Torah Ecology: Vaera (Ex. 6:2 – 9:35) and Bo (Ex. 10:1 – 13:16)

I began my Torah Ecology project with this pair of Torah portions a year ago shortly after and because of the election of Donald Trump to the presidency. I mention that because today is one day after Trump once again showed us his deformed values in a particularly vulgar way with his comments about Nigeria and Haiti.

In my opinion, this pair of portions speaks directly to the Sitz im Leben in which we find ourselves in the United States today, inching toward destruction of the planet, of ourselves as a nation, of our neighbors and of other creatures who share the planet with us. The root of that destruction is our own failure to create a just and compassionate society, and for me, this president, while not wholly responsible for that failure, symbolizes it.

My project focuses on relationships — between ha-Aretz (the land), ha-Shamayim (the heavens) and ha-Yamim (the seas), that is, the environment, and all that lives in the environment. It also deals with relationships between human beings,  bein Adam l’havero — and with how those relationships impact both the environment and other life in it.

In a sense, in the biblical story, these earthly relationships come to take precedence over the connection bein Adam la-Makom (between human beings and G-d) — if only because failed relationships within creation indicate a failed relationship with Transcendence.

The biblical story looks toward the creation of a just and compassionate society. To the extent that is not effected, rain will not fall, and crops will not grow. Ultimately the land will “vomit out” its inhabitants. Other life on the planet succeeds and fails as human beings succeed and fail, and success and failure is measured by the extent to which human societies establish justice and are compassionate toward their most vulnerable.

The Torah develops the theme of the intimate relationship between how human beings act in the world and with each other in society and how those relationships impact the environment and the animal world.

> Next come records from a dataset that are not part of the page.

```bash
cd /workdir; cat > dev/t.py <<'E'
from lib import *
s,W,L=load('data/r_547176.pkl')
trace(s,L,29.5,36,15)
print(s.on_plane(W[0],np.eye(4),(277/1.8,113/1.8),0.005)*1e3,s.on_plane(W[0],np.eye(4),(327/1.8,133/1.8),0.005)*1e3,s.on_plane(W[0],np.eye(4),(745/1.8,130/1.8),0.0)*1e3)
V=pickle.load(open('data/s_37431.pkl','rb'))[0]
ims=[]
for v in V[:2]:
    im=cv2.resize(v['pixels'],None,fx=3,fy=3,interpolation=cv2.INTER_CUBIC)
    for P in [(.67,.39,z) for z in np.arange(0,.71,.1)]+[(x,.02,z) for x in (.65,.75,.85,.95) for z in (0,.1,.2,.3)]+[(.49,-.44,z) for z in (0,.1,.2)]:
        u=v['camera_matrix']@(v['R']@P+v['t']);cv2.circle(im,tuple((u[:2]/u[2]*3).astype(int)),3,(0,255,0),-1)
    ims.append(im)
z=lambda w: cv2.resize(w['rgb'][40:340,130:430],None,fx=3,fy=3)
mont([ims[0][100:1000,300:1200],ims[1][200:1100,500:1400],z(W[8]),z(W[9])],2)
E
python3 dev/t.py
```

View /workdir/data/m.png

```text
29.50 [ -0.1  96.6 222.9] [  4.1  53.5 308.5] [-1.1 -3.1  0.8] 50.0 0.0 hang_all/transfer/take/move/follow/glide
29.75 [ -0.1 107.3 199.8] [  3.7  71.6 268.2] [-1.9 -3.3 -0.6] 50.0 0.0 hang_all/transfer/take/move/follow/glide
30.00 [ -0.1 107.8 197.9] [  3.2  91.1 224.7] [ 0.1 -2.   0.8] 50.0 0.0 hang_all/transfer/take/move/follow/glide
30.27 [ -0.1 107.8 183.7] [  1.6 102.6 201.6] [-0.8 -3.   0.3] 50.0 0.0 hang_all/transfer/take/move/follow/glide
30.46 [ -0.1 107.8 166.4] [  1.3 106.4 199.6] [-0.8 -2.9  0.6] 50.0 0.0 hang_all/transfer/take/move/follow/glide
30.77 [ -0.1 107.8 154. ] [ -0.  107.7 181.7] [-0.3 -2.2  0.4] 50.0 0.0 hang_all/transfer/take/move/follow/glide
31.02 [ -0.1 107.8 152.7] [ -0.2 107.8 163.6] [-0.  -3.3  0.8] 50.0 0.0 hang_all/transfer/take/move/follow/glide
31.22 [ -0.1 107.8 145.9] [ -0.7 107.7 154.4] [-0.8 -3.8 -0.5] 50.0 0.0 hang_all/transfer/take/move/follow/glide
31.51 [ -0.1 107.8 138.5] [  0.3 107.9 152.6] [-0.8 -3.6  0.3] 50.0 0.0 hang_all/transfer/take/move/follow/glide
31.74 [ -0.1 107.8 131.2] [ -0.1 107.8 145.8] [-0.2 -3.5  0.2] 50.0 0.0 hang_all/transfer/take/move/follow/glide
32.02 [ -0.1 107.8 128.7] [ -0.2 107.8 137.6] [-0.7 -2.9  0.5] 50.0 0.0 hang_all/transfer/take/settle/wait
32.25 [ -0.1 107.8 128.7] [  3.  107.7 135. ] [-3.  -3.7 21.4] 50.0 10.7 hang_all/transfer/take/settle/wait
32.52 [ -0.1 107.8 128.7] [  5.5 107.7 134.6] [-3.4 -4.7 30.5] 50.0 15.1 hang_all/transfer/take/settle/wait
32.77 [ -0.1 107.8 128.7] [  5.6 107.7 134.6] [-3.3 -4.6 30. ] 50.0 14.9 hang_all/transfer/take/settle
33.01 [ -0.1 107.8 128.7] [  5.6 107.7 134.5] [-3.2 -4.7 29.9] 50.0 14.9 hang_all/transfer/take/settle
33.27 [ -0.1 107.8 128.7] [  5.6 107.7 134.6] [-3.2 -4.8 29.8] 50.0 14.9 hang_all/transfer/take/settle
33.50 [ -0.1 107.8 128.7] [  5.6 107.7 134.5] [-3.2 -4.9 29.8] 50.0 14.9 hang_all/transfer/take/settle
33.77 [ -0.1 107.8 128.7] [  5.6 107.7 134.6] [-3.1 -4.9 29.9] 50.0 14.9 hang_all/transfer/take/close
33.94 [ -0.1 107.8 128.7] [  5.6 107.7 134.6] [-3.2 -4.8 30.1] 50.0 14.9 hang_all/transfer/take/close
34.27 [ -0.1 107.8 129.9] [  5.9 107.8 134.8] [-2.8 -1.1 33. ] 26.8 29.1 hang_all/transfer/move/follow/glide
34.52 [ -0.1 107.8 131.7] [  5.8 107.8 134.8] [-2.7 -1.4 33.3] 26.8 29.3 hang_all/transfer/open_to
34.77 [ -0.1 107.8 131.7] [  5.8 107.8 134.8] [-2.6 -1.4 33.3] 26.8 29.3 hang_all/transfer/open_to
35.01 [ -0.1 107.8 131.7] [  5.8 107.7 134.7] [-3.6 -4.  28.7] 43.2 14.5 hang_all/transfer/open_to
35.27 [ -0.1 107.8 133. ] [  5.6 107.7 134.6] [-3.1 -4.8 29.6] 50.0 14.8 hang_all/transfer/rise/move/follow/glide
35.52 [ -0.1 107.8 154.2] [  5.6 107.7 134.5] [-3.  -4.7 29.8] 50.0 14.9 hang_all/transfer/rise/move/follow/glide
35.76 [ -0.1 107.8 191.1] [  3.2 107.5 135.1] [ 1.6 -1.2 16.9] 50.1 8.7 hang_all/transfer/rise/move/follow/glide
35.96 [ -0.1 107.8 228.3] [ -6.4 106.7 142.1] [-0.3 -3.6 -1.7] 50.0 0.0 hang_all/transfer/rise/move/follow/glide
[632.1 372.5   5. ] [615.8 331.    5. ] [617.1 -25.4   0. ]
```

It explores these relationships with a repeating motif of creation, destruction/rollbacks of creation, new creation.  Human beings, according to the biblical text, have always had the ability to create a fertile, beautiful world with enough for all — or to bring about a catastrophic destruction to the society filled with violence and corruption. The destruction drags all with it, the innocent, including the animals, and the righteous. The theme of creation, destruction/rollbacks of creation, new creation repeats throughout the biblical text.

This pair of Torah portions captures that motif in the Ten Plagues, which stretch across two portions, Vaera and Bo. I engaged in an initial probe into the structure and the meaning of these portions when I worked them through last year. I made progress but wasn’t fully satisfied. I made more progress this year but am still not fully satisfied. I did add some thoughts, though, after I tested out different structuring mechanisms and focused more closely on what I’m calling the “Animals’ Story.”

Because there are so many references to animals in the course of the 10 Plagues story, I won’t recount them here. I charted them for my own reference while I continue to consider the details of my chart. Here’s an abridged version below. In Part II of this post, “The Animals’ Story,” I’ll list any additional animal references in Bo that follow the 10 Plagues account.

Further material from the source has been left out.